Literally no one is paying attention to him, because they’re all so happy to see Spider-Man and the two Venoms. Eventually, Deadpool interrupts: “I truly hate to break up the love-fest- half the reason I did this was hoping to be thrown a triumphant hero’s orgy on my return-”

“That is not a thing,” one of them says.

“Hercules swears it’s a thing. Anyway. Like I tried telling these three, I surrendered. On purpose.”

“To the Poisons?” Anne asks.

“Both times. I got myself Poisoned, so I could come back here and give you the skinny on them.”

“That’s a stupid plan,” Brock says.

“Your plan was to use Hannibal Lector in a symbiote, and hope he killed more of theirs than ours?

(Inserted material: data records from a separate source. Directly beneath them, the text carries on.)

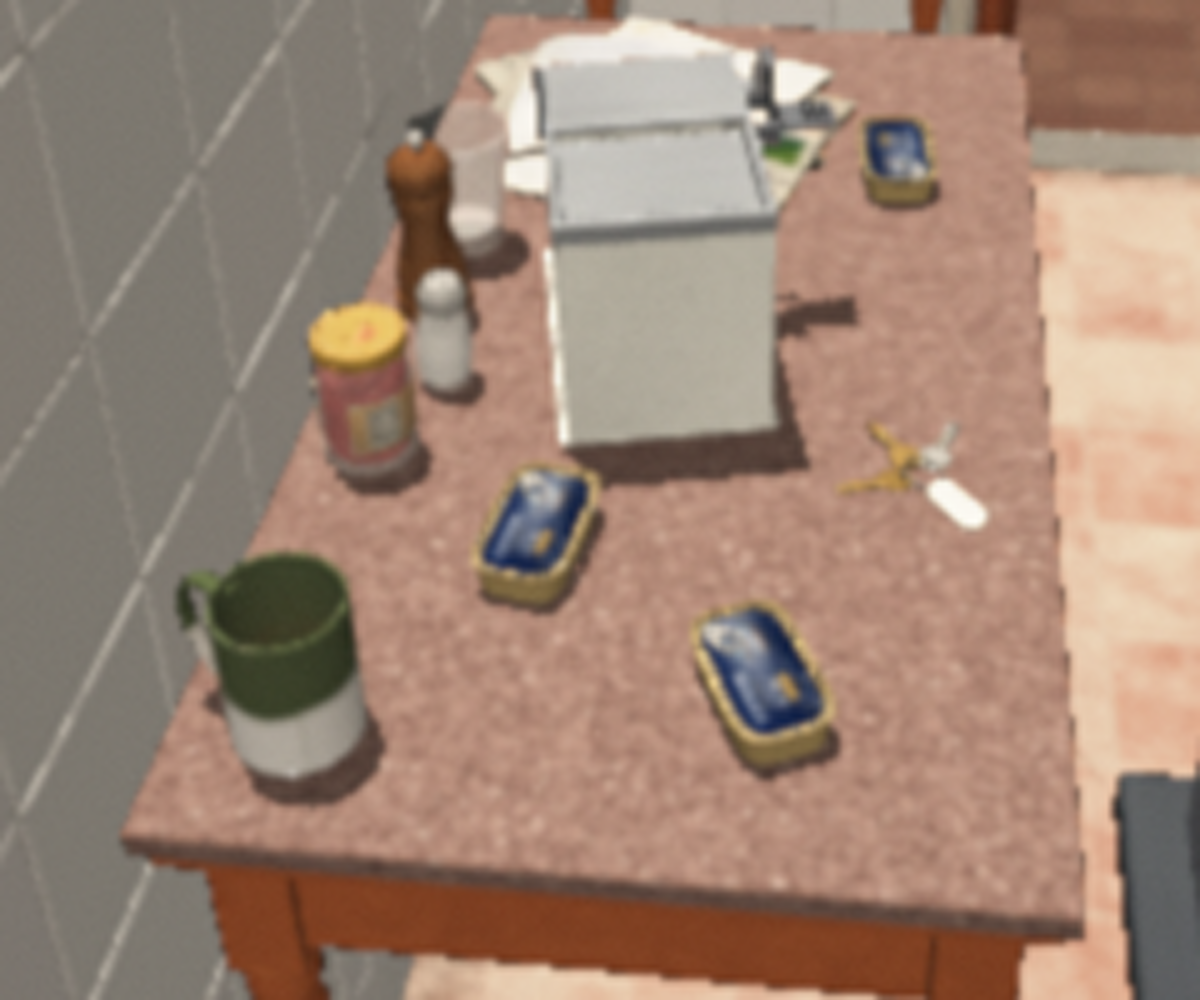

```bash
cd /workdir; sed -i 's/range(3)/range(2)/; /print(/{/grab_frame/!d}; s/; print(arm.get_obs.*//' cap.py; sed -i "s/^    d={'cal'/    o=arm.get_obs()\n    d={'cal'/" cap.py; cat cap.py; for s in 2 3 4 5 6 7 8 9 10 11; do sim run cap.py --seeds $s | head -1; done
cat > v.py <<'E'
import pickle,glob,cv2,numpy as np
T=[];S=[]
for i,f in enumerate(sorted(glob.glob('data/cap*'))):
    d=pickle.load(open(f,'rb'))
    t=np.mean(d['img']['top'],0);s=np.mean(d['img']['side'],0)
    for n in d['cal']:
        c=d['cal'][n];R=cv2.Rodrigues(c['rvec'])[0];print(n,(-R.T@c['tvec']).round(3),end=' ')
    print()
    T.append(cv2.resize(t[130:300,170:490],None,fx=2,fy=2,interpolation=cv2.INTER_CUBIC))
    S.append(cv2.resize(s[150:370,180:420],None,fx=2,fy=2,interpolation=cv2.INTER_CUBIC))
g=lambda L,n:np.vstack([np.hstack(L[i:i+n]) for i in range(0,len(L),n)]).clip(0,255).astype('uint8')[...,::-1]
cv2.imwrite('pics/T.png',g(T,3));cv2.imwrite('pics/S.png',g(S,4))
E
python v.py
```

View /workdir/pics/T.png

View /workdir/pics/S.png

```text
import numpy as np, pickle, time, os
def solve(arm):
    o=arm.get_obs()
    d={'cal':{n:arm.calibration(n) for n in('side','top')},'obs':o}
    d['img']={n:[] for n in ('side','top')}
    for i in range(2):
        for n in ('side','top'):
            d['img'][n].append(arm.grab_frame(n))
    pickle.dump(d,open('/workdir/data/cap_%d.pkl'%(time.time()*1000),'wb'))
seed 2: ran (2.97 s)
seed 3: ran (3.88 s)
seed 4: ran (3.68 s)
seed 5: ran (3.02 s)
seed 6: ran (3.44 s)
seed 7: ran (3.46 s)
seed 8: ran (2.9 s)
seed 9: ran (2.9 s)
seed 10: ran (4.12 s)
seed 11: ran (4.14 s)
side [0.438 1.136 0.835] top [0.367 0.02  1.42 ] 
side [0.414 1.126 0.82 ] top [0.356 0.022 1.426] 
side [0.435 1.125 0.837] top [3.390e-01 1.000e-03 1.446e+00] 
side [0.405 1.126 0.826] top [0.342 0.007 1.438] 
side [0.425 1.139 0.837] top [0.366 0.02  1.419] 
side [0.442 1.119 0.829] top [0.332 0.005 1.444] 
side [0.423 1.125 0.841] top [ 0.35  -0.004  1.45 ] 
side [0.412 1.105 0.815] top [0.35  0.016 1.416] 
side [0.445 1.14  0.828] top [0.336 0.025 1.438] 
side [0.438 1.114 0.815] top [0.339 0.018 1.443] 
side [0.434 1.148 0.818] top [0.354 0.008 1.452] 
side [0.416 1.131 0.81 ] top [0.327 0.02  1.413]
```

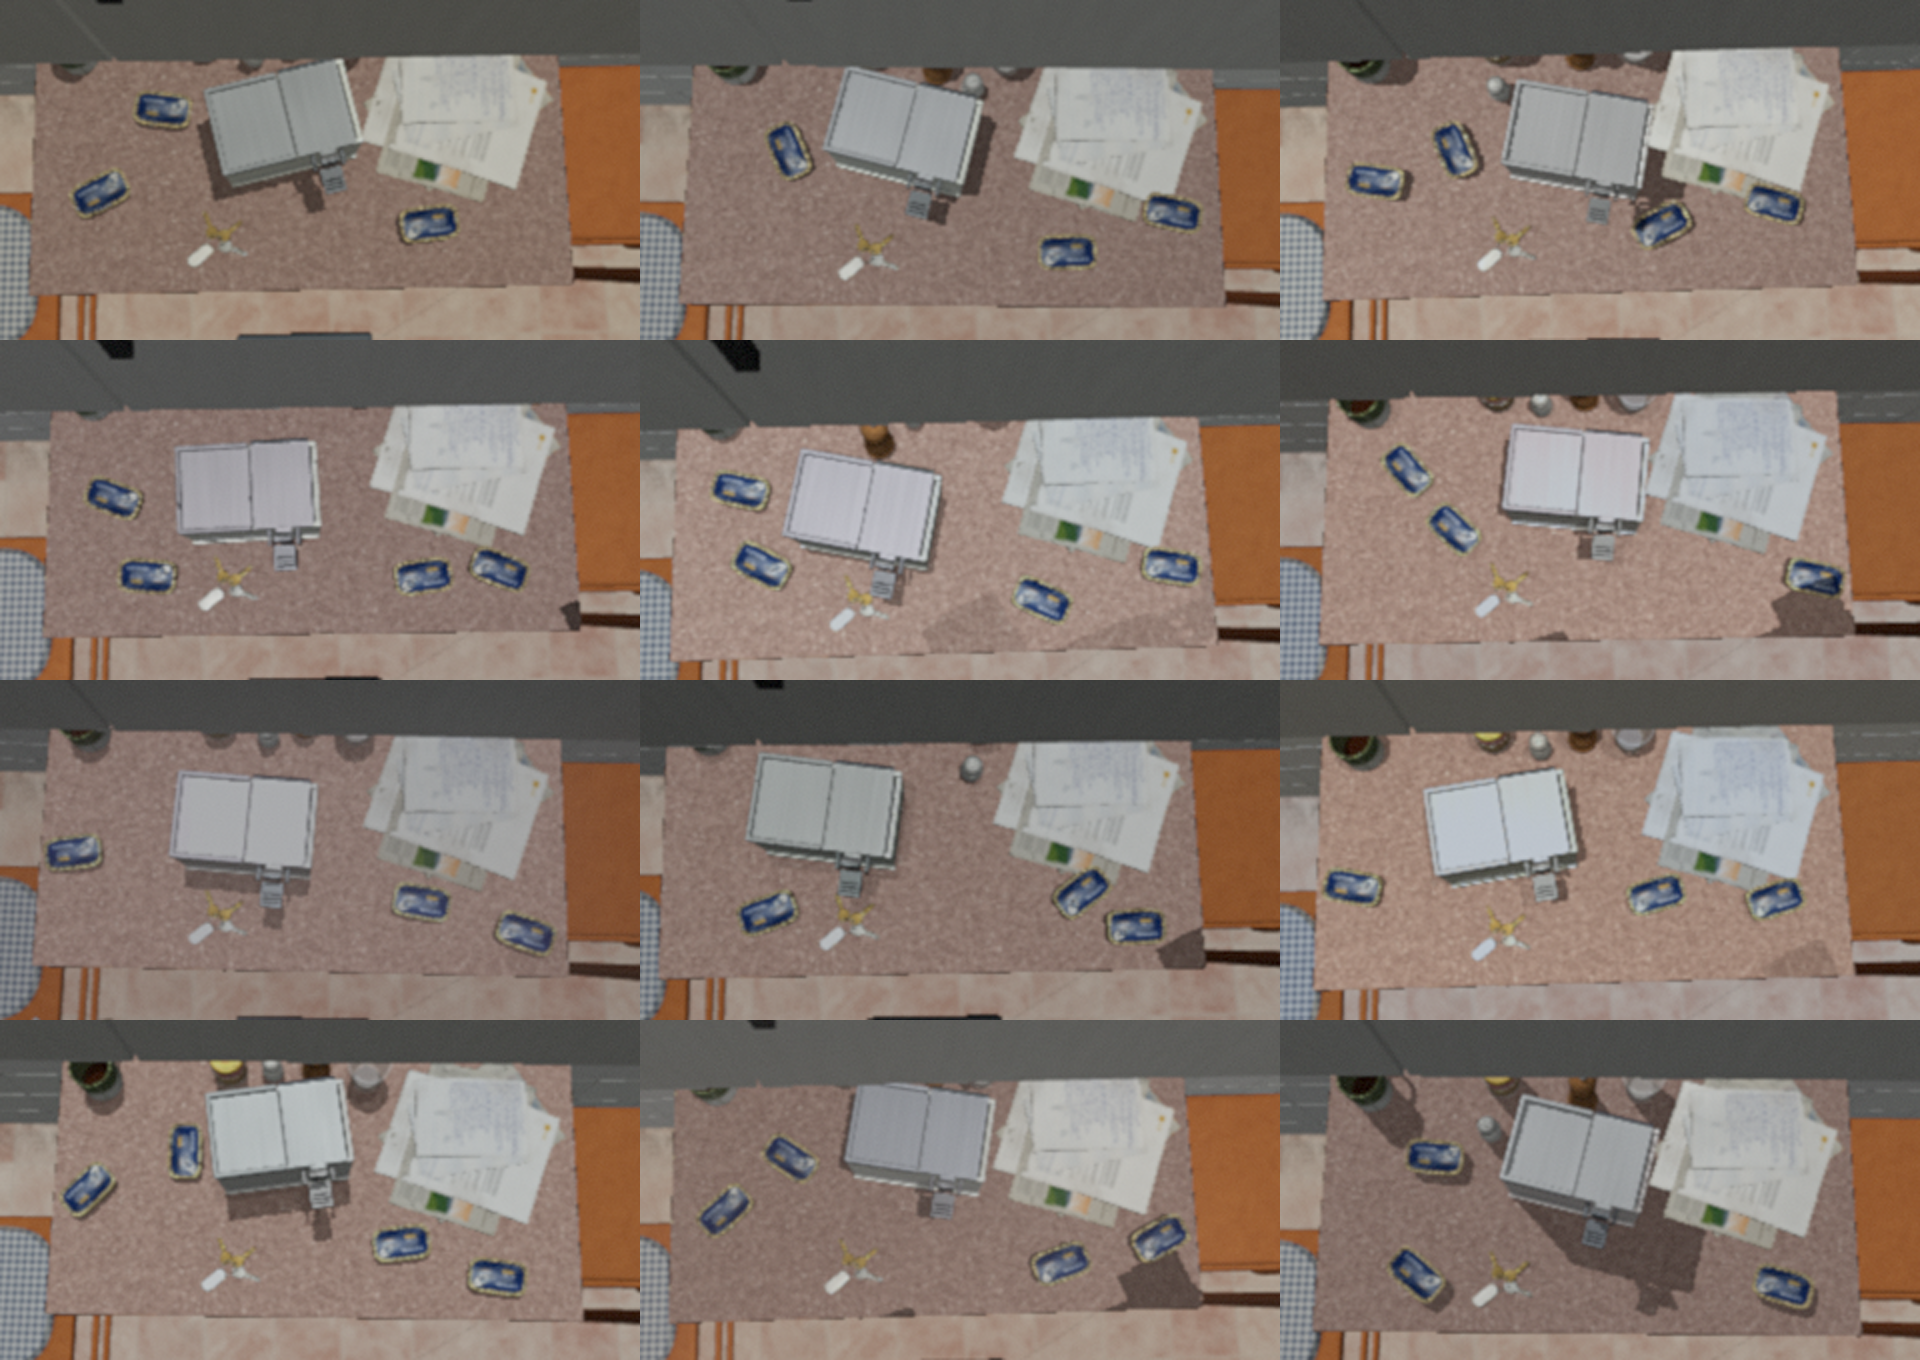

But my plan’s stupid.”

“Hey,” Spider-Man says, “it sounds like we’re on the same side, and that everybody’s plan was stupid.”

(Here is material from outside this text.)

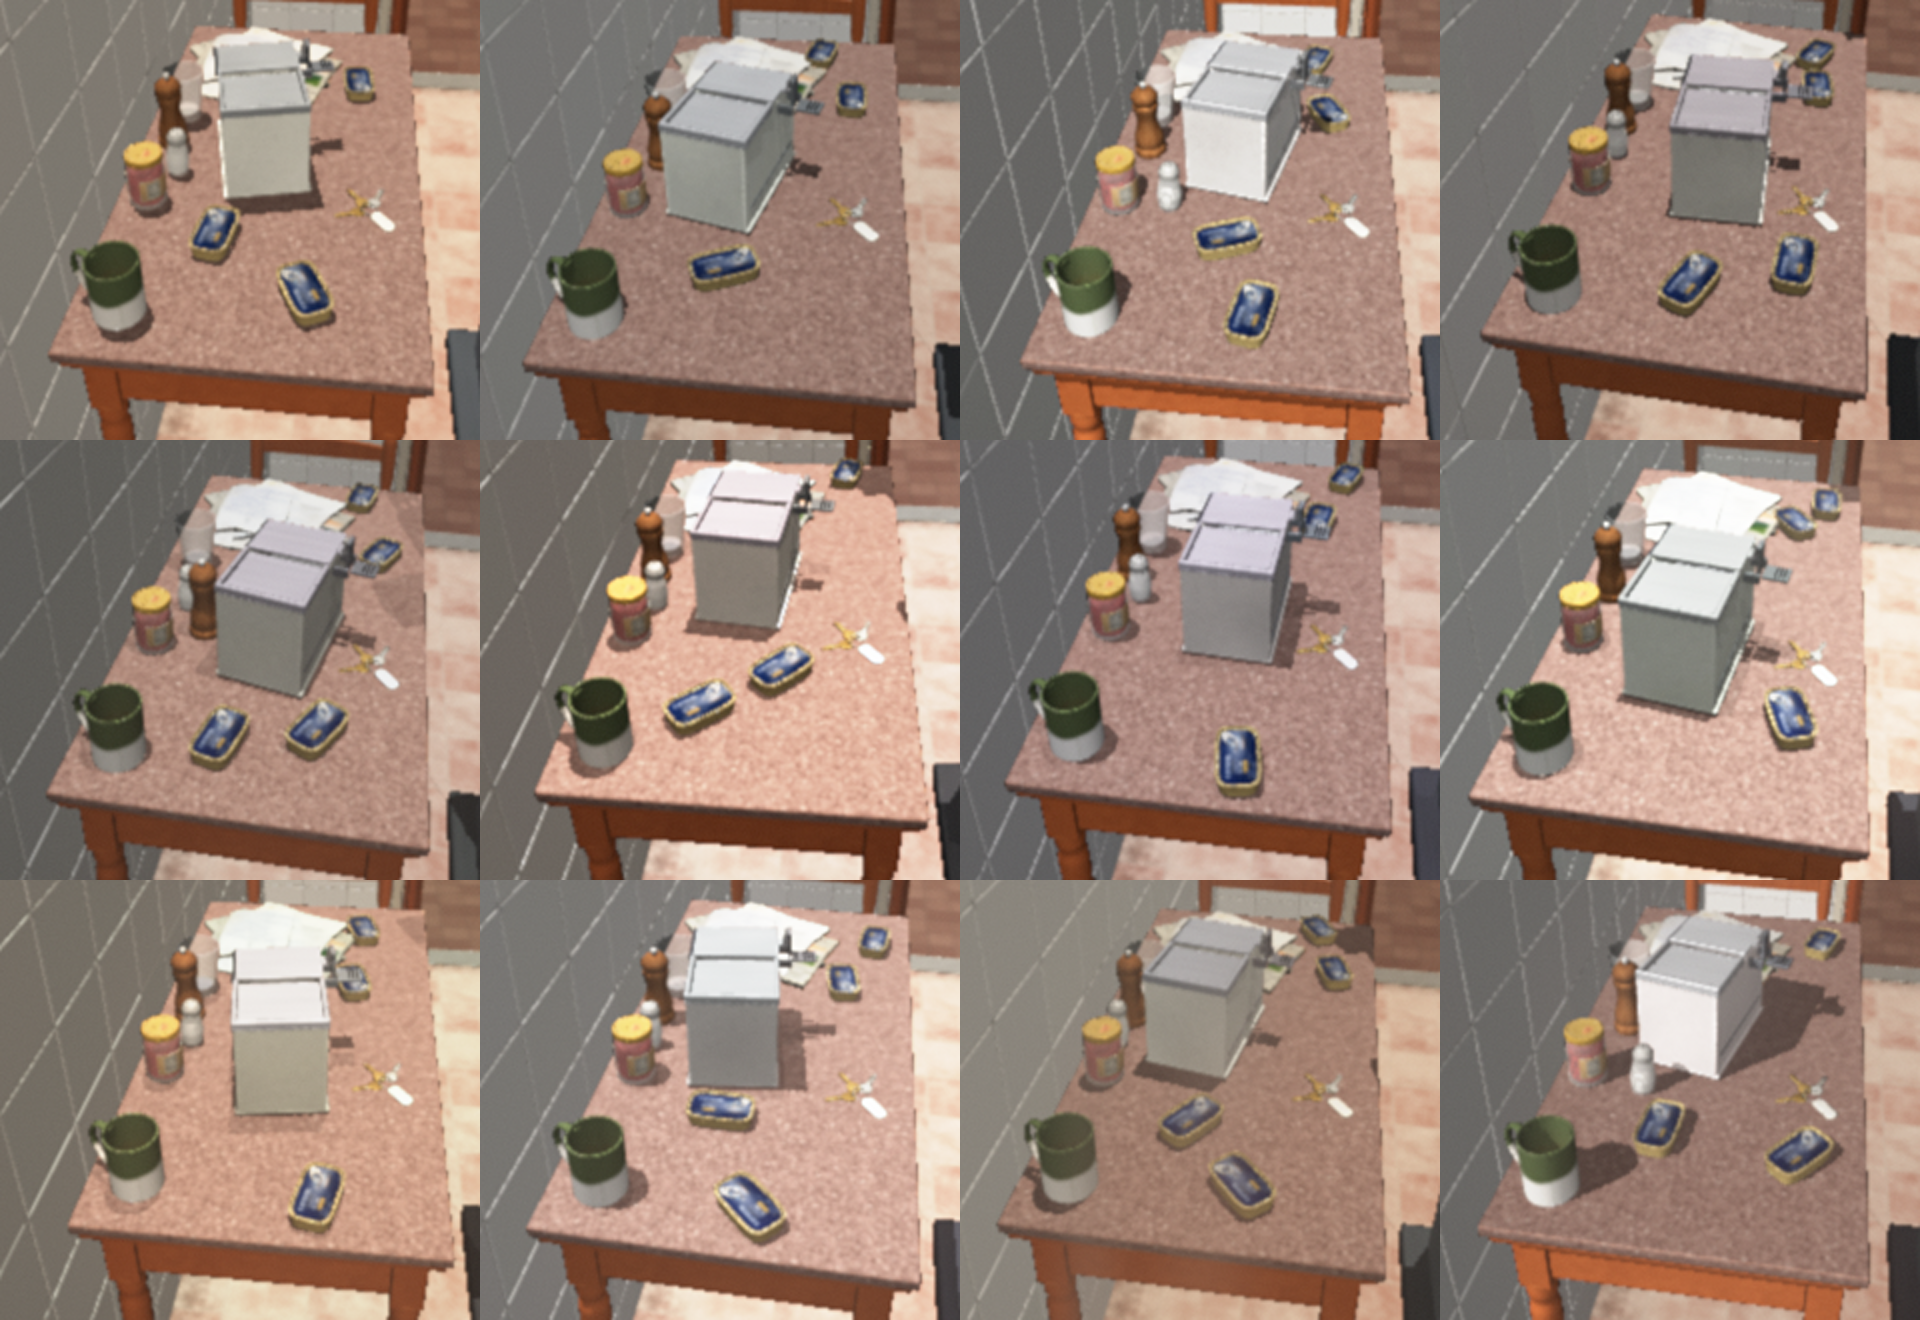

Venom growls, but Deadpool laughs, before launching into what he learned. “First, I know where they put their headquarters.” Because it’s San Francisco, it would probably be cool to have it on Alcatraz, but there’s plenty of other historical options. “Second, I know who’s pulling the strings.” We show Poison Doom on his throne. “Third, I like being tied up, and I can feel my mind ‘poisoning’ even as we speak, so that was, retroactively, probably a smart call, and not just because it provides plausible deniability about how much I enjoy being tied up.”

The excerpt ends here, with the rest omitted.